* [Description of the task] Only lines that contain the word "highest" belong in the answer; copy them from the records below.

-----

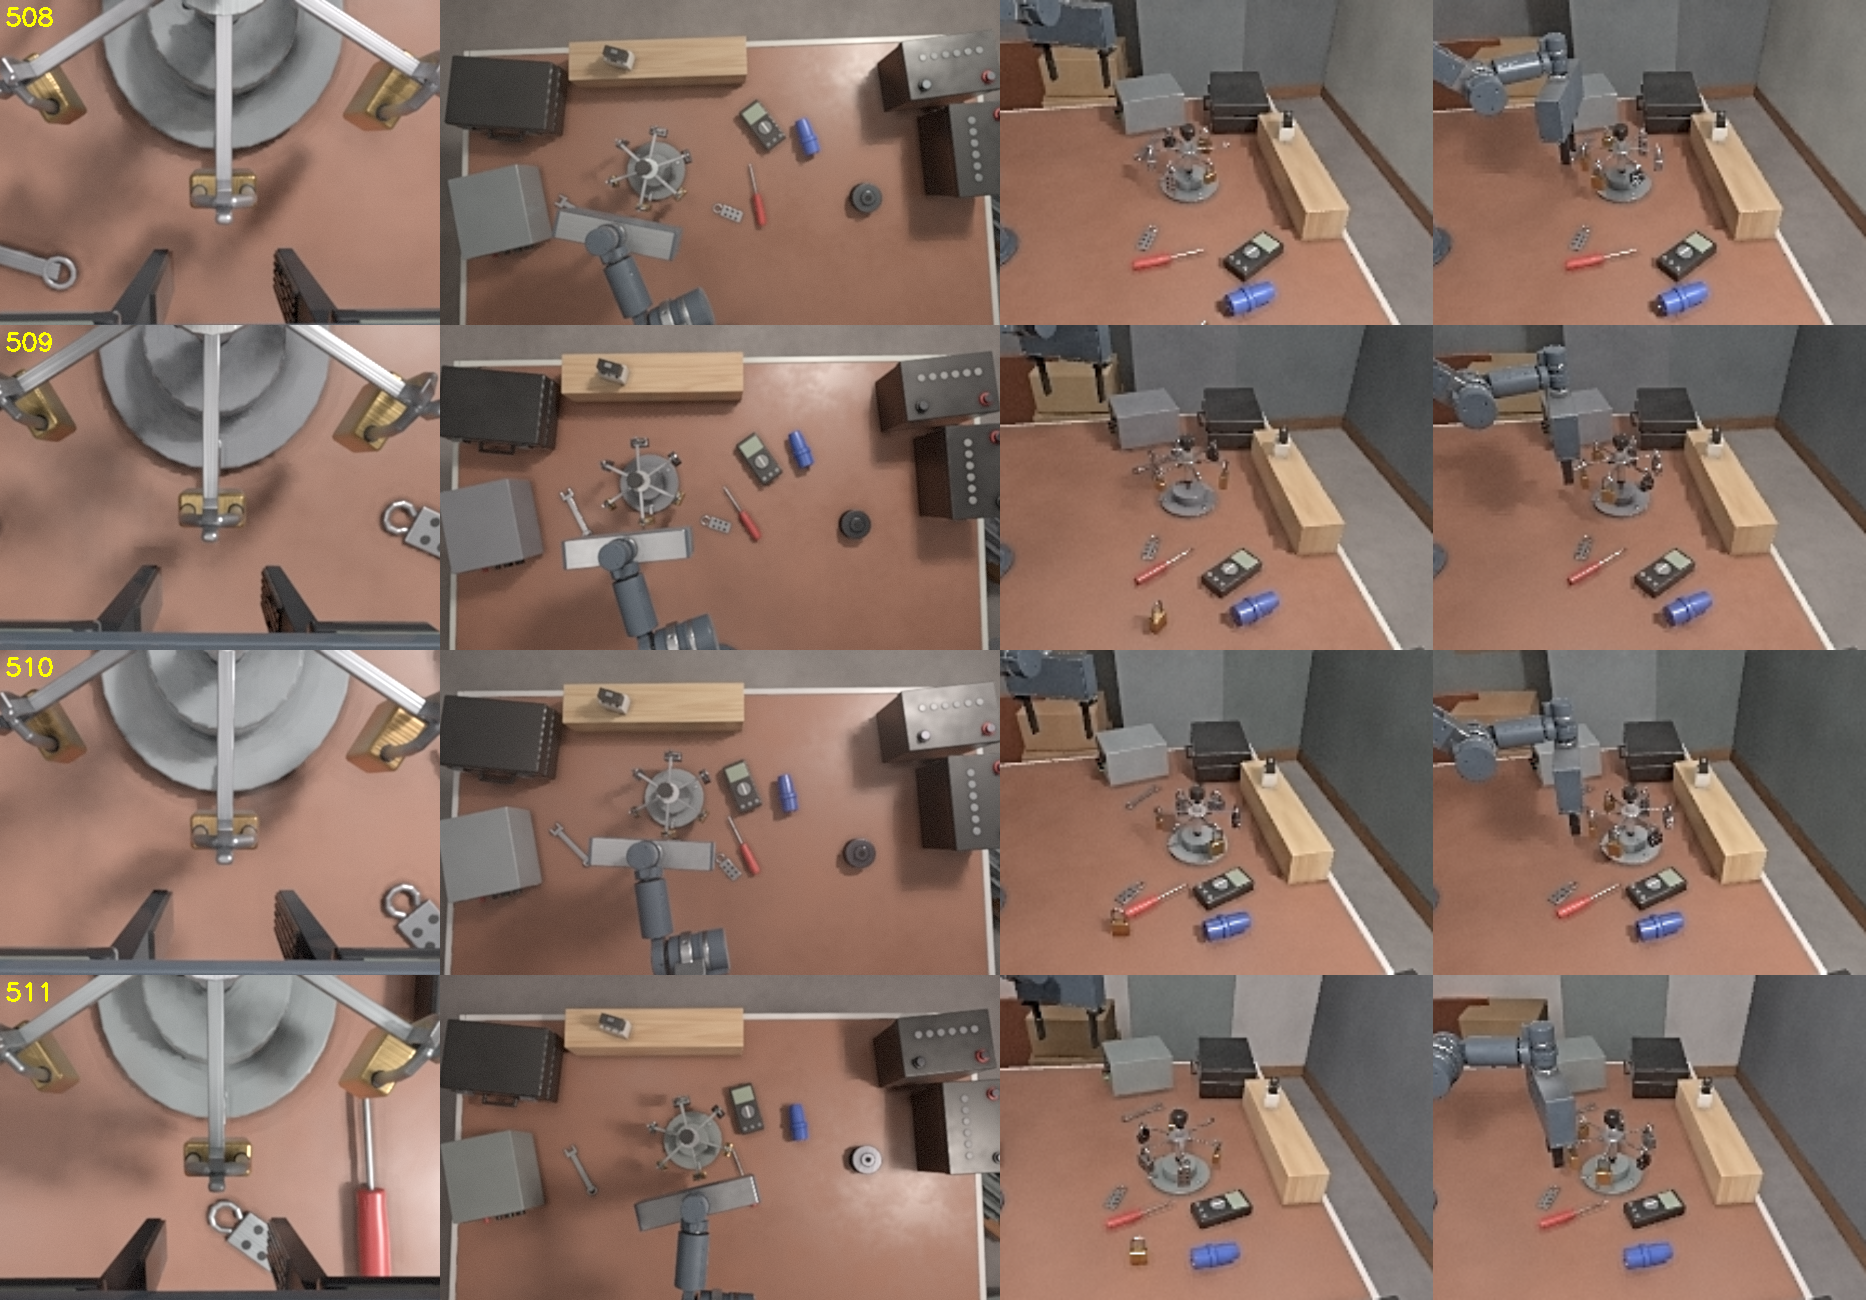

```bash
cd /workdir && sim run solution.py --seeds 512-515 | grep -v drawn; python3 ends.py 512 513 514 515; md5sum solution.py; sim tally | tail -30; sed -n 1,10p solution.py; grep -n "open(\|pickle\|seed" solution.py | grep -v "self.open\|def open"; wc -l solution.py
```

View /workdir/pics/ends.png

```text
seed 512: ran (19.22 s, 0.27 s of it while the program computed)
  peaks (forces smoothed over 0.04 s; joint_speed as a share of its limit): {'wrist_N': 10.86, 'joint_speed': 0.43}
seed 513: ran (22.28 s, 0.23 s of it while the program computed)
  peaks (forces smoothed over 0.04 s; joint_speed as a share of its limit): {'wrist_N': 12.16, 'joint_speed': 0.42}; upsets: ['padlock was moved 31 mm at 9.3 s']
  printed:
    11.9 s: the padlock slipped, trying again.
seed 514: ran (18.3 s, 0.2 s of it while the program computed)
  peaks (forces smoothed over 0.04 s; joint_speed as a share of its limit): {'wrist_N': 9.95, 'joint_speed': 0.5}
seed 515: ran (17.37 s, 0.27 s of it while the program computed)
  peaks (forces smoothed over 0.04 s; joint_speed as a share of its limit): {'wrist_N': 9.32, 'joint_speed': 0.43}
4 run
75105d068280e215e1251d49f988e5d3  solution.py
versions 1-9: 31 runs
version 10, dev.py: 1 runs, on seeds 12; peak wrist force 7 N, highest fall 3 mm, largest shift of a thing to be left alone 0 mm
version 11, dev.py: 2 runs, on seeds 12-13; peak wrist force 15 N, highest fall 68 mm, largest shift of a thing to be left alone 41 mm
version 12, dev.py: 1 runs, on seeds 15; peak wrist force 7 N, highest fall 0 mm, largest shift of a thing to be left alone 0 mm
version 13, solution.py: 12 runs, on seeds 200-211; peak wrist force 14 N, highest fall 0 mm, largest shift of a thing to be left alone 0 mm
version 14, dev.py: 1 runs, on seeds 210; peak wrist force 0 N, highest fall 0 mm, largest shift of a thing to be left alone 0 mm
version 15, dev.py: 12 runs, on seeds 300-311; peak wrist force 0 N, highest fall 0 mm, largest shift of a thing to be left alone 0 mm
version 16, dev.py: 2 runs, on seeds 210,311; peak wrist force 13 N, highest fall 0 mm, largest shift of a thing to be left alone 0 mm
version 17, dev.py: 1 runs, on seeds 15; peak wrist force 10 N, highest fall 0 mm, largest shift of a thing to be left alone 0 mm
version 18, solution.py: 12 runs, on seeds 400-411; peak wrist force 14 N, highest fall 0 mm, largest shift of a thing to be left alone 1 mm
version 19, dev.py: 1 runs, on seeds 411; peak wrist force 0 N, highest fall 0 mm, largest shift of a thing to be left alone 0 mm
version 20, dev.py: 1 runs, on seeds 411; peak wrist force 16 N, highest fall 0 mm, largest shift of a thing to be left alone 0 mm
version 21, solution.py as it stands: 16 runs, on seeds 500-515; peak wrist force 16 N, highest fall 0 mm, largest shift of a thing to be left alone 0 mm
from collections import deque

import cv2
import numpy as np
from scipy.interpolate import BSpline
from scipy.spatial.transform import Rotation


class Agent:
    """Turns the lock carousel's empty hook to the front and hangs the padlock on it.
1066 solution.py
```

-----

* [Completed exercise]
version 10, dev.py: 1 runs, on seeds 12; peak wrist force 7 N, highest fall 3 mm, largest shift of a thing to be left alone 0 mm
version 11, dev.py: 2 runs, on seeds 12-13; peak wrist force 15 N, highest fall 68 mm, largest shift of a thing to be left alone 41 mm
version 12, dev.py: 1 runs, on seeds 15; peak wrist force 7 N, highest fall 0 mm, largest shift of a thing to be left alone 0 mm
version 13, solution.py: 12 runs, on seeds 200-211; peak wrist force 14 N, highest fall 0 mm, largest shift of a thing to be left alone 0 mm
version 14, dev.py: 1 runs, on seeds 210; peak wrist force 0 N, highest fall 0 mm, largest shift of a thing to be left alone 0 mm
version 15, dev.py: 12 runs, on seeds 300-311; peak wrist force 0 N, highest fall 0 mm, largest shift of a thing to be left alone 0 mm
version 16, dev.py: 2 runs, on seeds 210,311; peak wrist force 13 N, highest fall 0 mm, largest shift of a thing to be left alone 0 mm
version 17, dev.py: 1 runs, on seeds 15; peak wrist force 10 N, highest fall 0 mm, largest shift of a thing to be left alone 0 mm
version 18, solution.py: 12 runs, on seeds 400-411; peak wrist force 14 N, highest fall 0 mm, largest shift of a thing to be left alone 1 mm
version 19, dev.py: 1 runs, on seeds 411; peak wrist force 0 N, highest fall 0 mm, largest shift of a thing to be left alone 0 mm
version 20, dev.py: 1 runs, on seeds 411; peak wrist force 16 N, highest fall 0 mm, largest shift of a thing to be left alone 0 mm
version 21, solution.py as it stands: 16 runs, on seeds 500-515; peak wrist force 16 N, highest fall 0 mm, largest shift of a thing to be left alone 0 mm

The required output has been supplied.